Making a great start with OKRs
Roger Longden is an experienced OKR coach and consultant, having supported over 20 companies in implementing OKRs — including Catena Media, Bede Gaming, and business accelerators like Techstars in Berlin.
Roger’s journey with OKRs began when he met Brett Knowles, one of the world’s foremost experts in strategy execution and measurement.
We asked Roger how companies can get a great start with OKRs.
Getting started with OKRs: Roger Longden’s advice
What should companies focus on when introducing OKRs?
To begin, the leadership team should define the core business priorities for the next twelve months. Ideally, this is drawn from a three-year business plan, narrowing down to the top three or four annual priorities, which become the company’s “strategic” OKRs. Typically, these might include objectives around revenue, product, and people/organization.
From here, break down the annual company OKRs into actionable 90-day goals — or “tactical” OKRs — for each quarter. While some companies may use biannual or tertiary cycles, quarterly OKRs are the most common. Each objective should be ambitious yet attainable, supported by clear, measurable key results. Aim for no more than three key results per objective, each owned by a senior team member.
Setting effective OKRs takes practice. The challenge is to make them ambitious without being overwhelming. The key is to start and refine them over time as the company gains experience.

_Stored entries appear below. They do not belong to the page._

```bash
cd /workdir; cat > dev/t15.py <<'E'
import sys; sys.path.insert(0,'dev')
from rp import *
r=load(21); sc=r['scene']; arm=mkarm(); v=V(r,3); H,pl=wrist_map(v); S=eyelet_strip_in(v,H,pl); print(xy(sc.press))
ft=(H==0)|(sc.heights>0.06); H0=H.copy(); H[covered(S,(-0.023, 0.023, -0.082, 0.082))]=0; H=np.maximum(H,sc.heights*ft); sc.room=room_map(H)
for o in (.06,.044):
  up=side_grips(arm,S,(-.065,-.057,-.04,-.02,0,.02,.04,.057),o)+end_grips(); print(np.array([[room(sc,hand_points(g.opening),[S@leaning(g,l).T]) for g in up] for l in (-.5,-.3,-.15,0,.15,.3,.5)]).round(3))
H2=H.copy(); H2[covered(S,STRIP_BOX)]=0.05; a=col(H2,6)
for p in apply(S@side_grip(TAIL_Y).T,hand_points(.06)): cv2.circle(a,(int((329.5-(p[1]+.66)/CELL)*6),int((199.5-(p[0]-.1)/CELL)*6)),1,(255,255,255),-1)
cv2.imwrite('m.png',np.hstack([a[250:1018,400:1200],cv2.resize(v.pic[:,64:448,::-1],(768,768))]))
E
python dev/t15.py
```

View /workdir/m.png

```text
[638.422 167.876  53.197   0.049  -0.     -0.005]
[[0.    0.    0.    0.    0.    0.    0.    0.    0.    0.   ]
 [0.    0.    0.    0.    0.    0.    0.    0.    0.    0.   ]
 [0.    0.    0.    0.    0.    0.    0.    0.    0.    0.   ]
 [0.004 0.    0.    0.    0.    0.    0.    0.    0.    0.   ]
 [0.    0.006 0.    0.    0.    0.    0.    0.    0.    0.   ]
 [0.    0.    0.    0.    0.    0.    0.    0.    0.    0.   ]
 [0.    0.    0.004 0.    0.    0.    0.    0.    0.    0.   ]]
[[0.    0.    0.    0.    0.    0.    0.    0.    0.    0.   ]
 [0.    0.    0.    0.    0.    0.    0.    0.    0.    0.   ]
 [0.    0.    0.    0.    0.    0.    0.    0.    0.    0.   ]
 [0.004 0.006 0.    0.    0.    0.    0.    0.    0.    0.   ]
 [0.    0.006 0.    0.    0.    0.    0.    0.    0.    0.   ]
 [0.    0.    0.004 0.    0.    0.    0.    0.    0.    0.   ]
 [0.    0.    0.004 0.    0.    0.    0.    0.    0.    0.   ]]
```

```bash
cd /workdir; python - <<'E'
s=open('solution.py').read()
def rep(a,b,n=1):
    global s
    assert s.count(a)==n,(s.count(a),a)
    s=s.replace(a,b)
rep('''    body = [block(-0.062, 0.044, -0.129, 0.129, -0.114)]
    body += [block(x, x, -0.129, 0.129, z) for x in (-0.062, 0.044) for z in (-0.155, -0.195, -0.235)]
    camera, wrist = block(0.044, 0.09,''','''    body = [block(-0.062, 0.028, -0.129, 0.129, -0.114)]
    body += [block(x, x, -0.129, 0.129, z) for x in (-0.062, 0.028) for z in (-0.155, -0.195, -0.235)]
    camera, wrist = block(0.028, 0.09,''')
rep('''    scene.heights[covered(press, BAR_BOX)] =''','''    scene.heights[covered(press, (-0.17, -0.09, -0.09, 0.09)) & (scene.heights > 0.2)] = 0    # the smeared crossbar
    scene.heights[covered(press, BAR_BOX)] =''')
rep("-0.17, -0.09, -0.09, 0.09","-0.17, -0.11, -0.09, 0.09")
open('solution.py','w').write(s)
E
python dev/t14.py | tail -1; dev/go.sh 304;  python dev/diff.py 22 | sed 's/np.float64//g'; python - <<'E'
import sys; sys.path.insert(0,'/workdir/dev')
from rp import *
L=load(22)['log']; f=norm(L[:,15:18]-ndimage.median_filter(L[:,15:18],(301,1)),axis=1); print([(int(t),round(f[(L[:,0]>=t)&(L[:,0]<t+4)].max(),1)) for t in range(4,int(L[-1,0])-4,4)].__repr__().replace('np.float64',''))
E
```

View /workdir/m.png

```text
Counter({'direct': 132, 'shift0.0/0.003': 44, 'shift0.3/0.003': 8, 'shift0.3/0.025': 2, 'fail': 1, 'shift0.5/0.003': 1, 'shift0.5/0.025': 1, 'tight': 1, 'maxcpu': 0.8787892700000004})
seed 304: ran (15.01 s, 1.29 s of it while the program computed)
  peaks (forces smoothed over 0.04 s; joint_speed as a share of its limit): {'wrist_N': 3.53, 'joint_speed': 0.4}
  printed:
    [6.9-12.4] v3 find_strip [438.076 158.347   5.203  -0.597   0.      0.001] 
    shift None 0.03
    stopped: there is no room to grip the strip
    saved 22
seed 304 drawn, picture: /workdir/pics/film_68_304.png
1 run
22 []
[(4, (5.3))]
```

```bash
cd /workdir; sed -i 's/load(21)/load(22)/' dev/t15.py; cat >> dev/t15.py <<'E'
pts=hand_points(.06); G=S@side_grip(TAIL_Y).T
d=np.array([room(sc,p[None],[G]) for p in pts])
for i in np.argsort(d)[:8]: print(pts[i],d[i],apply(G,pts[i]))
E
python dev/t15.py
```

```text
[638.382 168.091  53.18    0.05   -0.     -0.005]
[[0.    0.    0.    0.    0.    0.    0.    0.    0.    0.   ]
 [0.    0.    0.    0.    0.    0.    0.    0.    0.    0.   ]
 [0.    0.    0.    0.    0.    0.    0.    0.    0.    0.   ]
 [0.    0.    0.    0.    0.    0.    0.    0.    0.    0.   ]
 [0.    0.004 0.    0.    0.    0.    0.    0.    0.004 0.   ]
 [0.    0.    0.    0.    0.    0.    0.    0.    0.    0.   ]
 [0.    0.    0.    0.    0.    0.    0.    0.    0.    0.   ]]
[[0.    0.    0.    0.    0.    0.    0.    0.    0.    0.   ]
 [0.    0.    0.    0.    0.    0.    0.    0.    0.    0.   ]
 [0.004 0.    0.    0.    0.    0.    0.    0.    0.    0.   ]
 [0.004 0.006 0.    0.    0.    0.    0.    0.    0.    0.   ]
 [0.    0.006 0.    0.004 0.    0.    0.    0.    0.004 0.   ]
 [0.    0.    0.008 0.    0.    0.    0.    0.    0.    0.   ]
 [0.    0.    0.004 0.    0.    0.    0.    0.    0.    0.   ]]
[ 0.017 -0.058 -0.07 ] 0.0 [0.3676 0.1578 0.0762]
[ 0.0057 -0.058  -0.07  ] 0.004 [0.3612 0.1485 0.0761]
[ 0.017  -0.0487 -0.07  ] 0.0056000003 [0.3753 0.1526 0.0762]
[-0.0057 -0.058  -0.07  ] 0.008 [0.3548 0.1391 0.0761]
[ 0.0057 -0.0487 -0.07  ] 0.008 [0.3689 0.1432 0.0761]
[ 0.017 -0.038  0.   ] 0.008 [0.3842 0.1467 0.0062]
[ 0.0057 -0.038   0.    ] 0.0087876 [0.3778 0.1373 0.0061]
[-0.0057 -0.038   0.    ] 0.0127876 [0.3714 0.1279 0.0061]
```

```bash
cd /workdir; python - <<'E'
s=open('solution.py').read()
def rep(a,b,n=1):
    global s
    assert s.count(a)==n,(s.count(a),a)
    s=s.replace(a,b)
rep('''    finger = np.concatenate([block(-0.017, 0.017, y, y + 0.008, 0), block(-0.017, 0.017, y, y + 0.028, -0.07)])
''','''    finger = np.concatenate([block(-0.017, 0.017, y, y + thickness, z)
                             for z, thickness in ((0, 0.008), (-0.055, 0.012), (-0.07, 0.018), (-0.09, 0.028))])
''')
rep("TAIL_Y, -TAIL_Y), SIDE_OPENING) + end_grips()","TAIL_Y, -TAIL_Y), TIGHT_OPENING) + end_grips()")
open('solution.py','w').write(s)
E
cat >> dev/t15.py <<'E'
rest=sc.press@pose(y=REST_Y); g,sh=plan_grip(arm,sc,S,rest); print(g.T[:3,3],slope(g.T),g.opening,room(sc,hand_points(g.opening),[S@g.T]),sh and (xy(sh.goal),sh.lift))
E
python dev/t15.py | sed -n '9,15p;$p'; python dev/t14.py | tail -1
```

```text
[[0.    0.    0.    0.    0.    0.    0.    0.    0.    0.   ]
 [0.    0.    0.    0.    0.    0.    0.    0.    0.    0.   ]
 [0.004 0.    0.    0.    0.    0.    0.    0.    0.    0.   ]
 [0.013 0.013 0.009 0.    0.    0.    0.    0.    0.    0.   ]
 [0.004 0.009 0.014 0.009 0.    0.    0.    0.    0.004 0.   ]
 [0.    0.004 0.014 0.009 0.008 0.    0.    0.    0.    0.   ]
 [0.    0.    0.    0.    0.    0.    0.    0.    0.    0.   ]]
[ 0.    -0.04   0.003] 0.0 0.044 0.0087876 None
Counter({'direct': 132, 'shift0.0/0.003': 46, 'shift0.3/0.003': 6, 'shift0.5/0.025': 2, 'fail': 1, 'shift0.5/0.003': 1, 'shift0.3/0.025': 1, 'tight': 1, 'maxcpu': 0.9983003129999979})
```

Aligning OKRs across teams
Once the company’s quarterly OKRs are defined, each team should outline how they can contribute to these goals. Teams typically set one to three team OKRs per quarter, aligned with company OKRs. This process involves both top-down direction and bottom-up input, fostering discussion between teams and leadership on achieving these objectives.
Allowing room for these discussions is valuable as it often surfaces important insights. However, it’s also essential to avoid getting bogged down in perfectionism. OKRs improve with practice, and a learning curve is expected.
Setting individual OKRs
Individual OKRs are similarly defined through top-down and bottom-up collaboration, aligning each person’s OKRs with team goals. Individual OKRs help employees prioritize and focus their efforts effectively.
Clear ownership is crucial. Each company or team OKR should have a designated owner, even if multiple people contribute. For example:
Making OKRs a regular focus
For OKRs to drive meaningful results, they need regular attention. Establish OKR check-ins and routines early on. Tools can reinforce these habits, making your OKR system more successful. Sprint methodologies are particularly effective, with biweekly meetings to set short-term priorities and review recent progress. Additionally, monthly senior leadership meetings can help align OKR progress and maintain company-wide confidence.
Tracking OKR progress and confidence is useful — for example, using a simple flag system (on track, needs attention, off track) or a traffic light (green, orange, red) to monitor each objective’s status. This focus helps prioritize discussions and actions, ensuring everyone is aligned.
Conducting OKR reviews and retrospectives
At the end of each OKR period, a full review should be conducted by the leadership team, covering all team and company OKRs. This includes not only assessing OKR achievements but also reflecting on the OKR process itself.
Reviews and retrospectives, ideally held in the third monthly meeting of each OKR period, help fine-tune the process and set more effective OKRs for the upcoming period. New OKRs should always be finalized by the start of the new period, ensuring a fresh start with clear goals.